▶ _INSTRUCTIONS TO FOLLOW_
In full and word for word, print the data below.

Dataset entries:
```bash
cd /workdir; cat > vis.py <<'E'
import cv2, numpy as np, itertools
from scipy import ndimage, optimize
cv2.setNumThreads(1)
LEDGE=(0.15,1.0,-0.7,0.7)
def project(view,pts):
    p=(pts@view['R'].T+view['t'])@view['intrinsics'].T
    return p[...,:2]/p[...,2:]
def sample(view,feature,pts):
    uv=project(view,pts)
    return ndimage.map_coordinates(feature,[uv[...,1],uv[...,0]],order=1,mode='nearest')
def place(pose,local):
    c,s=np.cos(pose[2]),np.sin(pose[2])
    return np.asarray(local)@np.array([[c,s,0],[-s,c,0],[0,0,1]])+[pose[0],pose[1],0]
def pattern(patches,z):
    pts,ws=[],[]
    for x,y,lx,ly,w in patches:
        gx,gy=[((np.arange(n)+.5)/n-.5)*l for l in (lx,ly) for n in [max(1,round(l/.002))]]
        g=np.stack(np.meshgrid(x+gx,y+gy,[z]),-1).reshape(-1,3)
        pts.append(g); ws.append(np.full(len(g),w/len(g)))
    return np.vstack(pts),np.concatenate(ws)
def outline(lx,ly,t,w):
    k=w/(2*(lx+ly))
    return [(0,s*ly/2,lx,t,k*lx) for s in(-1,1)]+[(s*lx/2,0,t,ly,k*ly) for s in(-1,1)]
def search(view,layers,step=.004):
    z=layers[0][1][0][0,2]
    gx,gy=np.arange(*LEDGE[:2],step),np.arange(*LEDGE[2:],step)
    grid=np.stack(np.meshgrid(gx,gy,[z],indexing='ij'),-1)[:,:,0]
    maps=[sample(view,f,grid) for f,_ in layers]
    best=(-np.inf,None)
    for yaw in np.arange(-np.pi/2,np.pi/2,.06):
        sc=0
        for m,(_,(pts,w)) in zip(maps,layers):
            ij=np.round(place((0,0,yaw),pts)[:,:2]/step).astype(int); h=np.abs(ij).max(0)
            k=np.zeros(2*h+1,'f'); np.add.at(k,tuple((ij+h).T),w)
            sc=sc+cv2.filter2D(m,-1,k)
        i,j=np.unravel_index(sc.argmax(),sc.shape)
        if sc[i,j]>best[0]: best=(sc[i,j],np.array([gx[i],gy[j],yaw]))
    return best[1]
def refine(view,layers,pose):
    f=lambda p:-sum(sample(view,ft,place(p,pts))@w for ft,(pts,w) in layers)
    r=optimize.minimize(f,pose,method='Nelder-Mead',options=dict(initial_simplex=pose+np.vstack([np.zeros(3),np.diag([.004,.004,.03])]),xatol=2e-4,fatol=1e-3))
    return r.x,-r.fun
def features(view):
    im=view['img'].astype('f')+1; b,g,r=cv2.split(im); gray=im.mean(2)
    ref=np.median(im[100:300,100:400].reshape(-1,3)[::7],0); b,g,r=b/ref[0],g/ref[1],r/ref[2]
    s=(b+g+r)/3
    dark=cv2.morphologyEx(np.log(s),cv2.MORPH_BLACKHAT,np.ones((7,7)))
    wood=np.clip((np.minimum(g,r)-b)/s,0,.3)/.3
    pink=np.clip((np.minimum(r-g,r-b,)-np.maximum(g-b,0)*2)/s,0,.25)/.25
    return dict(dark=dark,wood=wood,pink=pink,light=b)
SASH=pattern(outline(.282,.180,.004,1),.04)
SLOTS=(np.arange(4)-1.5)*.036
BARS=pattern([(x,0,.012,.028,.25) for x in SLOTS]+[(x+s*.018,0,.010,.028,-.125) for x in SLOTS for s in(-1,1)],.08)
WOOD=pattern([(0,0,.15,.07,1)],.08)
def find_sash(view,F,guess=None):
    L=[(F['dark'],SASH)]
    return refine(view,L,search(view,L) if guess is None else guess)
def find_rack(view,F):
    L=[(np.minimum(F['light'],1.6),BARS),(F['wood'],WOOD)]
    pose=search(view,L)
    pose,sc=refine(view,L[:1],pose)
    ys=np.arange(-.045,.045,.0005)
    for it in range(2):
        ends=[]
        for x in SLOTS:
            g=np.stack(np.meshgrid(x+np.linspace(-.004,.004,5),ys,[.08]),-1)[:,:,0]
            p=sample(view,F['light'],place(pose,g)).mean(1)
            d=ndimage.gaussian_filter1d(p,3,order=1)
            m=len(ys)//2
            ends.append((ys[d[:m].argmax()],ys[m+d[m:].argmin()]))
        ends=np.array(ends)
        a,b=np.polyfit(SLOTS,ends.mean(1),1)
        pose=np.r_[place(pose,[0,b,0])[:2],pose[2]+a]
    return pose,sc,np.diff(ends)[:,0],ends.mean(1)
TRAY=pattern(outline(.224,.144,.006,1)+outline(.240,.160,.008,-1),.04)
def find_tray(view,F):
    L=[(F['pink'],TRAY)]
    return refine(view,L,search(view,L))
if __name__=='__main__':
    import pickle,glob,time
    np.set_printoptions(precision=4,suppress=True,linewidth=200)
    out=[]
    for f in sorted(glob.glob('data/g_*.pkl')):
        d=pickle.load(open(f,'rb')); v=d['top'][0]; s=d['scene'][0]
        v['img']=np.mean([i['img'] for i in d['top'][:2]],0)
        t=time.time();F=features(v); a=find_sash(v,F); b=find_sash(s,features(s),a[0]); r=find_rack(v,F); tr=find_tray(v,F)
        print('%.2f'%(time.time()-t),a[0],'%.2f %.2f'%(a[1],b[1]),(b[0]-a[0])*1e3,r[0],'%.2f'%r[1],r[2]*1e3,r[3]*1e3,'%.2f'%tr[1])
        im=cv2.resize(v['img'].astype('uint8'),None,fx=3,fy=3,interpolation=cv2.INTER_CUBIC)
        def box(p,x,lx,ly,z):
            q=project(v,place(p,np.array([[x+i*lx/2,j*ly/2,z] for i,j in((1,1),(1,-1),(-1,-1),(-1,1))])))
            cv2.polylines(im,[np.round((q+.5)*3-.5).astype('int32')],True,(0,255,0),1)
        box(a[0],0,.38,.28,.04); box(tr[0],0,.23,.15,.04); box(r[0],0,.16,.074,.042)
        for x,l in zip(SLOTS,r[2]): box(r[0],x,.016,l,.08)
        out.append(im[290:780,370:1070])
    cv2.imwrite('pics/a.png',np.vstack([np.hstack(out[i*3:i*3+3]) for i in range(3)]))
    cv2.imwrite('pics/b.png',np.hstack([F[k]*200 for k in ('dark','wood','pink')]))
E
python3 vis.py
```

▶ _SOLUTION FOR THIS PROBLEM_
```bash
cd /workdir; cat > vis.py <<'E'
import cv2, numpy as np, itertools
from scipy import ndimage, optimize
cv2.setNumThreads(1)
LEDGE=(0.15,1.0,-0.7,0.7)
def project(view,pts):
    p=(pts@view['R'].T+view['t'])@view['intrinsics'].T
    return p[...,:2]/p[...,2:]
def sample(view,feature,pts):
    uv=project(view,pts)
    return ndimage.map_coordinates(feature,[uv[...,1],uv[...,0]],order=1,mode='nearest')
def place(pose,local):
    c,s=np.cos(pose[2]),np.sin(pose[2])
    return np.asarray(local)@np.array([[c,s,0],[-s,c,0],[0,0,1]])+[pose[0],pose[1],0]
def pattern(patches,z):
    pts,ws=[],[]
    for x,y,lx,ly,w in patches:
        gx,gy=[((np.arange(n)+.5)/n-.5)*l for l in (lx,ly) for n in [max(1,round(l/.002))]]
        g=np.stack(np.meshgrid(x+gx,y+gy,[z]),-1).reshape(-1,3)
        pts.append(g); ws.append(np.full(len(g),w/len(g)))
    return np.vstack(pts),np.concatenate(ws)
def outline(lx,ly,t,w):
    k=w/(2*(lx+ly))
    return [(0,s*ly/2,lx,t,k*lx) for s in(-1,1)]+[(s*lx/2,0,t,ly,k*ly) for s in(-1,1)]
def search(view,layers,step=.004):
    z=layers[0][1][0][0,2]
    gx,gy=np.arange(*LEDGE[:2],step),np.arange(*LEDGE[2:],step)
    grid=np.stack(np.meshgrid(gx,gy,[z],indexing='ij'),-1)[:,:,0]
    maps=[sample(view,f,grid) for f,_ in layers]
    best=(-np.inf,None)
    for yaw in np.arange(-np.pi/2,np.pi/2,.06):
        sc=0
        for m,(_,(pts,w)) in zip(maps,layers):
            ij=np.round(place((0,0,yaw),pts)[:,:2]/step).astype(int); h=np.abs(ij).max(0)
            k=np.zeros(2*h+1,'f'); np.add.at(k,tuple((ij+h).T),w)
            sc=sc+cv2.filter2D(m,-1,k)
        i,j=np.unravel_index(sc.argmax(),sc.shape)
        if sc[i,j]>best[0]: best=(sc[i,j],np.array([gx[i],gy[j],yaw]))
    return best[1]
def refine(view,layers,pose):
    f=lambda p:-sum(sample(view,ft,place(p,pts))@w for ft,(pts,w) in layers)
    r=optimize.minimize(f,pose,method='Nelder-Mead',options=dict(initial_simplex=pose+np.vstack([np.zeros(3),np.diag([.004,.004,.03])]),xatol=2e-4,fatol=1e-3))
    return r.x,-r.fun
def features(view):
    im=view['img'].astype('f')+1; b,g,r=cv2.split(im); gray=im.mean(2)
    ref=np.median(im[100:300,100:400].reshape(-1,3)[::7],0); b,g,r=b/ref[0],g/ref[1],r/ref[2]
    s=(b+g+r)/3
    dark=cv2.morphologyEx(np.log(s),cv2.MORPH_BLACKHAT,np.ones((7,7)))
    wood=np.clip((np.minimum(g,r)-b)/s,0,.3)/.3
    pink=np.clip((np.minimum(r-g,r-b,)-np.maximum(g-b,0)*2)/s,0,.25)/.25
    return dict(dark=dark,wood=wood,pink=pink,light=b)
SASH=pattern(outline(.282,.180,.004,1),.04)
SLOTS=(np.arange(4)-1.5)*.036
BARS=pattern([(x,0,.012,.028,.25) for x in SLOTS]+[(x+s*.018,0,.010,.028,-.125) for x in SLOTS for s in(-1,1)],.08)
WOOD=pattern([(0,0,.15,.07,1)],.08)
def find_sash(view,F,guess=None):
    L=[(F['dark'],SASH)]
    return refine(view,L,search(view,L) if guess is None else guess)
def find_rack(view,F):
    L=[(np.minimum(F['light'],1.6),BARS),(F['wood'],WOOD)]
    pose=search(view,L)
    pose,sc=refine(view,L[:1],pose)
    ys=np.arange(-.045,.045,.0005)
    for it in range(2):
        ends=[]
        for x in SLOTS:
            g=np.stack(np.meshgrid(x+np.linspace(-.004,.004,5),ys,[.08]),-1)[:,:,0]
            p=sample(view,F['light'],place(pose,g)).mean(1)
            d=ndimage.gaussian_filter1d(p,3,order=1)
            m=len(ys)//2
            ends.append((ys[d[:m].argmax()],ys[m+d[m:].argmin()]))
        ends=np.array(ends)
        a,b=np.polyfit(SLOTS,ends.mean(1),1)
        pose=np.r_[place(pose,[0,b,0])[:2],pose[2]+a]
    return pose,sc,np.diff(ends)[:,0],ends.mean(1)
TRAY=pattern(outline(.224,.144,.006,1)+outline(.240,.160,.008,-1),.04)
def find_tray(view,F):
    L=[(F['pink'],TRAY)]
    return refine(view,L,search(view,L))
if __name__=='__main__':
    import pickle,glob,time
    np.set_printoptions(precision=4,suppress=True,linewidth=200)
    out=[]
    for f in sorted(glob.glob('data/g_*.pkl')):
        d=pickle.load(open(f,'rb')); v=d['top'][0]; s=d['scene'][0]
        v['img']=np.mean([i['img'] for i in d['top'][:2]],0)
        t=time.time();F=features(v); a=find_sash(v,F); b=find_sash(s,features(s),a[0]); r=find_rack(v,F); tr=find_tray(v,F)
        print('%.2f'%(time.time()-t),a[0],'%.2f %.2f'%(a[1],b[1]),(b[0]-a[0])*1e3,r[0],'%.2f'%r[1],r[2]*1e3,r[3]*1e3,'%.2f'%tr[1])
        im=cv2.resize(v['img'].astype('uint8'),None,fx=3,fy=3,interpolation=cv2.INTER_CUBIC)
        def box(p,x,lx,ly,z):
            q=project(v,place(p,np.array([[x+i*lx/2,j*ly/2,z] for i,j in((1,1),(1,-1),(-1,-1),(-1,1))])))
            cv2.polylines(im,[np.round((q+.5)*3-.5).astype('int32')],True,(0,255,0),1)
        box(a[0],0,.38,.28,.04); box(tr[0],0,.23,.15,.04); box(r[0],0,.16,.074,.042)
        for x,l in zip(SLOTS,r[2]): box(r[0],x,.016,l,.08)
        out.append(im[290:780,370:1070])
    cv2.imwrite('pics/a.png',np.vstack([np.hstack(out[i*3:i*3+3]) for i in range(3)]))
    cv2.imwrite('pics/b.png',np.hstack([F[k]*200 for k in ('dark','wood','pink')]))
E
python3 vis.py
```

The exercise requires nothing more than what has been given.